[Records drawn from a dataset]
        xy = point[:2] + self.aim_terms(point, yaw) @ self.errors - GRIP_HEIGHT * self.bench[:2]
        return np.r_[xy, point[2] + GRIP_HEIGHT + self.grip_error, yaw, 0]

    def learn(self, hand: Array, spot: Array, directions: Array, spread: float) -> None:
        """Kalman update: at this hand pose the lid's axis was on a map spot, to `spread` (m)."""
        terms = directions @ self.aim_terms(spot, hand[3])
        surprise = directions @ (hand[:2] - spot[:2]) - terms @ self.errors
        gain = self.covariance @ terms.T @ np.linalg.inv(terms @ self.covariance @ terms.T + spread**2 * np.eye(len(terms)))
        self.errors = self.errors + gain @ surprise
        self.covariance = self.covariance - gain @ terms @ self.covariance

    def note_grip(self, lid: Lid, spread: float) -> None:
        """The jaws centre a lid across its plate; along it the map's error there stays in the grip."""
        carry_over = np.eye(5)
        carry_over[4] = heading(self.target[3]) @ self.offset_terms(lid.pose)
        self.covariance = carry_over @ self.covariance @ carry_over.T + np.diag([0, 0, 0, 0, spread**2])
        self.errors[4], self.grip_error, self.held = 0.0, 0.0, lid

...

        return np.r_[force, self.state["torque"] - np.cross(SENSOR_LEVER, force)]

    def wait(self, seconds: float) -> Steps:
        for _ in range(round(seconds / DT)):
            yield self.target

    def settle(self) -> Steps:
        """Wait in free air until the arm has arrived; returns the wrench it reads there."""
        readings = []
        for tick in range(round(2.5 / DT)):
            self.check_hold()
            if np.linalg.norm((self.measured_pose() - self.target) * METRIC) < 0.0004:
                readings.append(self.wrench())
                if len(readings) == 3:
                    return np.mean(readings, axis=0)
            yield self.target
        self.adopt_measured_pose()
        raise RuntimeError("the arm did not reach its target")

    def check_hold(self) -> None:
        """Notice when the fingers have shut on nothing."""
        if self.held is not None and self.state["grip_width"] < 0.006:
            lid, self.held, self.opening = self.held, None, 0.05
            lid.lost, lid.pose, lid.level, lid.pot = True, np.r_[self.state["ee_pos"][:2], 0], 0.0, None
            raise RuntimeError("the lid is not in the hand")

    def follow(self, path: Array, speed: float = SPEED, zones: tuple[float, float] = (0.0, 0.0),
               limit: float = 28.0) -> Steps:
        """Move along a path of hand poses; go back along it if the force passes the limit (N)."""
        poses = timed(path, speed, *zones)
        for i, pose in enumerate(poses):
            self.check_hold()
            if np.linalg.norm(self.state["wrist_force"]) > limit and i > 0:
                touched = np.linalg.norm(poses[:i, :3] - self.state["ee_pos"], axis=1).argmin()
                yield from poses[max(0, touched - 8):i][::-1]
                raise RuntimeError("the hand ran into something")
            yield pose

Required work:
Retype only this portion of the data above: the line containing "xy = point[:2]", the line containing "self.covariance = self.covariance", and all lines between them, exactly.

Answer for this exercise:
        xy = point[:2] + self.aim_terms(point, yaw) @ self.errors - GRIP_HEIGHT * self.bench[:2]
        return np.r_[xy, point[2] + GRIP_HEIGHT + self.grip_error, yaw, 0]

    def learn(self, hand: Array, spot: Array, directions: Array, spread: float) -> None:
        """Kalman update: at this hand pose the lid's axis was on a map spot, to `spread` (m)."""
        terms = directions @ self.aim_terms(spot, hand[3])
        surprise = directions @ (hand[:2] - spot[:2]) - terms @ self.errors
        gain = self.covariance @ terms.T @ np.linalg.inv(terms @ self.covariance @ terms.T + spread**2 * np.eye(len(terms)))
        self.errors = self.errors + gain @ surprise
        self.covariance = self.covariance - gain @ terms @ self.covariance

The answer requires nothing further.